Most leaders of the Jewish and other minority communities are out of touch with their constituents and try to rally them with constant warnings that the sky is falling. The leaders keep looking in the rearview mirror, refighting long-resolved battles and failing to spot the real issues ahead.
Their default position is to complain about how bad things are for the members of their own group, consigning them to a state of perpetual victimhood.
These stinging criticisms come from two seasoned veterans of decades of anti-racist and anti-anti-Semitic battles who believe that their struggles on behalf of Jews, blacks and gays largely have been won. They believe it’s time to move on.
One of these veterans is David Lehrer, who worked for the Anti-Defamation League for 27 years, mostly as Pacific-Southwest regional director in Los Angeles. During his tenure, he helped draft some of California’s early hate-crime statutes.
The other is Joe Hicks, who has evolved from a fiery black nationalist in the 1960s to past executive director of the Southern Christian Leadership Conference and of the Los Angeles City Human Relations Committee.
In late 2002, the two men formed Community Advocates Inc, online at www.cai-la.org. Hicks describes the group as “an unorthodox human relations agency, which challenges old assumptions.”
The two set up their organization using $5,000 of their own money to rent a modest office in downtown Los Angeles. Lehrer, a liberal Democrat, is president, and Hicks, a centrist Republican, is vice president.
Though their political, religious and ethnic backgrounds are different, the two men share the conviction that since the 1960s American society generally has overcome the unvarnished racism, anti-Semitism and homophobia of the past.
They believe that the gathering and classification of hate crimes has become a cottage industry, which has blown the problem out of proportion — and that well-meant, high-minded dialogues among Jewish, African-American and Latino officials are passe.

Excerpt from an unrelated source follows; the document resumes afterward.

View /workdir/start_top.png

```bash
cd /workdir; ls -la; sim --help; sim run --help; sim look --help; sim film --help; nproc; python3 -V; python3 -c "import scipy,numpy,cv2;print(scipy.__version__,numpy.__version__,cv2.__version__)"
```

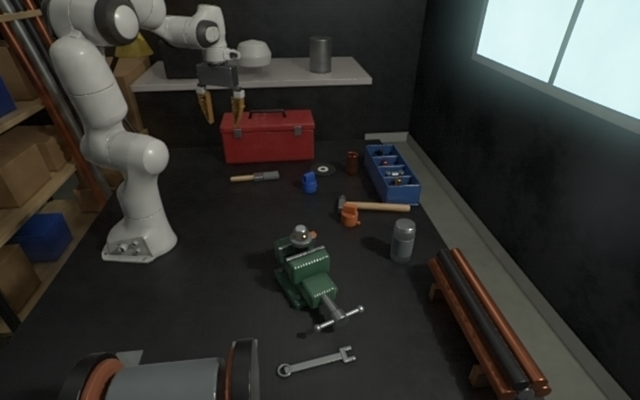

They are not naive enough to think that all prejudice and hatred have vanished magically, but they believe that civil rights groups’ tendency to focus on the grievances of the past obscures the real problems facing America in the 21st century.
The media-savvy duo have advanced their criticisms through Op-Ed articles in the Los Angeles Times and other publications, TV and radio appearances, speeches and panel discussions.

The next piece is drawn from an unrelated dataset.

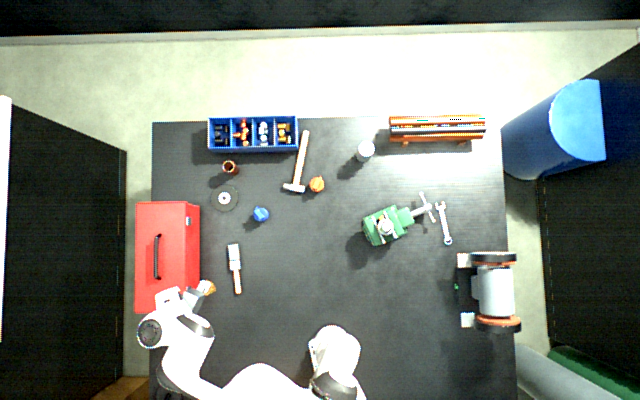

Although the concrete cases to illustrate their points have been drawn mainly from their observations of multiethnic and far-flung Los Angeles, Lehrer and Hicks assert that the same misguided approaches and leadership failures hold for the rest of the country.
The two men have been more successful in making the case for the failures of politically correct ethnic leaders than in convincing journalists and politicians of the real problems on their group’s agenda.
To Lehrer, continuous involvement in the daily problems facing the cities in which Jews live should top the communal agenda, instead of the constant preoccupation with Holocaust remembrance, anti-Semitism and Israel.
“Too many Jews who live in gated residential enclaves and send their kids to private schools never cross the boundaries to other parts of the metropolis,” he says. “The problem is particularly acute in sprawling Los Angeles, but it also exists everywhere else.”
Hicks argues that the African American community must assume responsibility for its own failures, including pervasive black-on-black violence, instead of blaming white racism.
Even in integrated middle-class neighborhoods, black students are four years behind their white and Asian counterparts by the time they finish high school, Hicks says.
He puts the blame on lack of parental interest, too much TV watching, too little reading, and a culture that ridicules studious blacks as “acting white.”
“There has to be a national campaign by black politicians and clergy to deal with these root causes,” says Hicks. “Bill Cosby is talking about them, but why not Jesse Jackson, Al Sharpton or the Congressional Black Caucus?”
Mel Levine, chair of the Jewish Community Relations Committee of the Jewish Federation of Greater Los Angeles, largely agrees with the Lehrer-Hicks criticisms, “though some may be overly broad and not entirely fair,” he says.
“David and Joe have identified what our urgent priorities should be and their comment about living in gated enclaves is quite valid,” adds Levine, a former U.S. congressman.
However, he points out: “Jewish leaders are more mindful of the priorities than they are given credit for,” noting that the Los Angeles community supports Koreh L.A., a literacy program for public schools — and there is considerable outreach to mostly Hispanic students in Catholic schools.
None of society’s real problems, even if identified, lend themselves to easy solutions, but Community Associates says it is making a start with two projects.
The Youth Leadership Academy brings together promising ninth-graders from public and private schools and from all parts of the city for 10 four-hour sessions for studies, discussions and joint projects.
Lehrer sees the academy’s graduates as the city’s “future bridge builders,” who will continue to speak to each other across ethnic and religious boundaries after they have grown up.
A second project, Big Sunday, is a city-wide volunteer day, the one day each year when youngsters and adults from every part of the diverse city go to otherwise strange neighborhoods to work for non-profit causes and organizations.
For starters, last year 5,000 turned out. An even larger number is expected for this year’s Big Sunday, set for May 15.